Что еще нас ожидало? Сорокаградусные морозы. Пронизывающие ветры, постоянство которых в непостоянстве; направление вне видимой логики меняется неожиданно, резко и порою крайне противоположно. Движение вслепую, на ощупь

– скальные щели, трещинки, необходимые для вколачивания крючьев, забиты снегом, затянуты льдом. И другое – короткие зимние дни, которые ограничивали время работы и удлиняли срок восхождения. Это то немногое общеизвестное и обобщенное, что мы могли предположить. И еще мы предполагали, что больше будет такого, чего и в голову не может прийти.

И все-таки кое-что мы предусмотрели. Даже веник взяли, чтобы расчищать снег в поисках места для вколачивания крюка. А главное, мы с Кавуненко весь январь выезжали в Царицыно и лазили на башню без рукавиц – руки должны привыкнуть к морозу.

На маршрут вышли тремя двойками. В первой – Кавуненко и я, во второй – Эдуард Мысловский и Владимир Вербовой и в третьей – Леонид Поляков и Лев Добровольский. Руководил восхождением Кавуненко.

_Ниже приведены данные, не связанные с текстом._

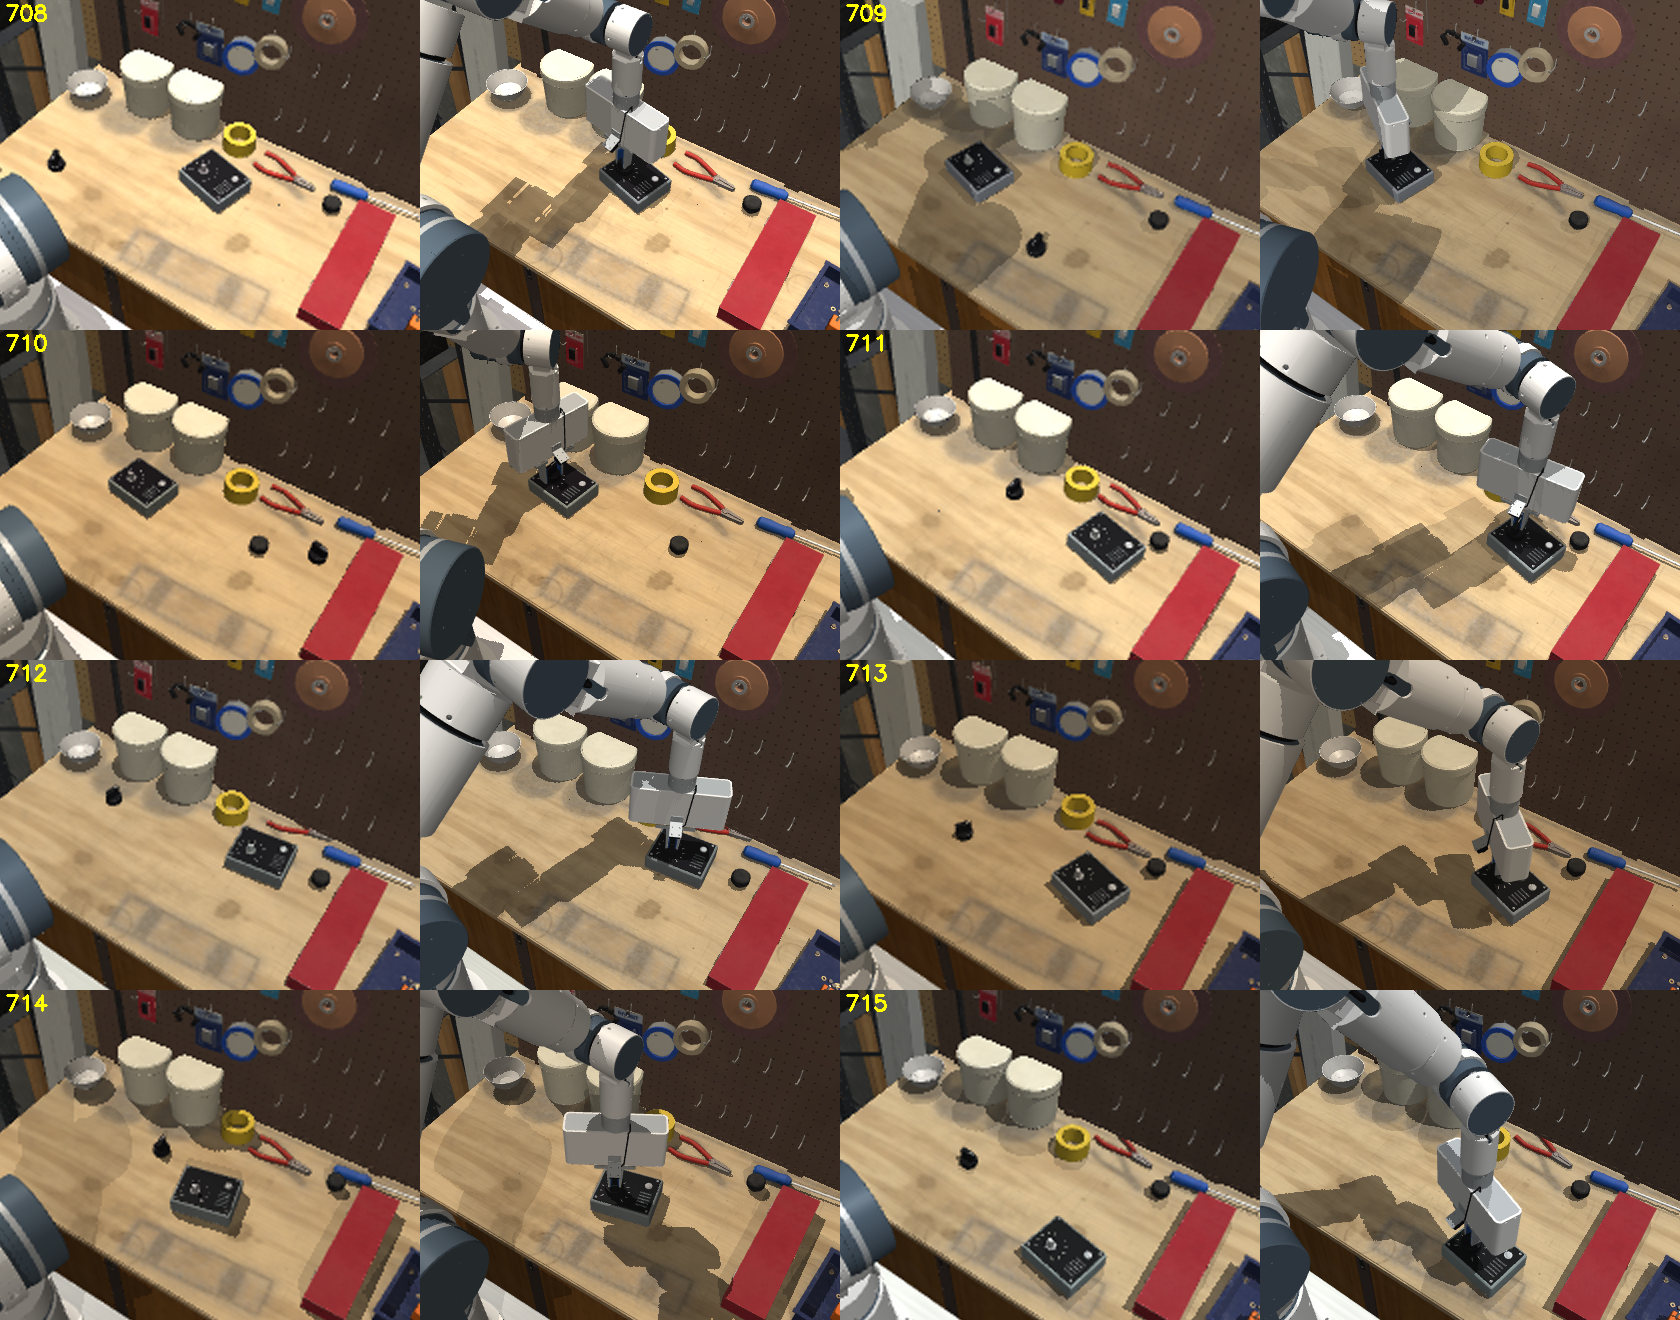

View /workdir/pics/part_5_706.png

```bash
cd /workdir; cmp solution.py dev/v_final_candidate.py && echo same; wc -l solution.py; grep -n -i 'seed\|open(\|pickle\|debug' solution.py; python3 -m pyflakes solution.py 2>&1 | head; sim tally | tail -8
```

Рюкзаки на этот раз побили всякие рекорды. Как ни экономили, как ни отбирали самое необходимое, как тщательно ни взвешивали продукты – буквально до грамма, – вес поклажи каждого из нас перевалил за два пуда. Это естественно – усиленный запас теплой одежды, страховочного снаряжения, продуктов – восхождение должно быть длительным.

– Ничего, – шутил Кавуненко, – прочнее в землю упираться будем.

«Скучный» шхельдинский ледник скоро кончился. Зато стало «весело», когда вышли на ушбинский ледопад. Растрескавшаяся блекло-серая полоса в поперечнике около двухсот метров, зажатая меж скалами, уходила круто вверх и напоминала остов огромного животного. Глетчер грозно и непрерывно шумел – где-то рушились сераксы (ледяные столбы причудливой формы), скатывались, отрывались ледяные глыбы.

Ледник здесь, преодолев гигантский каменный порог, разламывается на перегибе и продолжает дальше колоться, корежиться, стекая вниз по крутому обрывистому ложу.

Ледопад – классика ледового альпинизма. Нет ничего труднее прохождения этого горного рельефа. Порою за весь маршрут не встретишь такого количества трещин, как здесь. Нет никакой уверенности, что в момент, когда идешь по нему, не появится еще одна, а именно: между твоей левой и правой ногой.

…Все имеет конец. Оказалось, что и ледопад тоже, хотя в это не верилось. Он вывел нас на Большое Ушбинское плато.

Глаз успокаивался на безмятежной белой равнине. Но мы знали, что эта вроде бы миротворная снежная гладь прячет опасность. Трещин немного, но трудно их распознать – замаскированы толщей снега.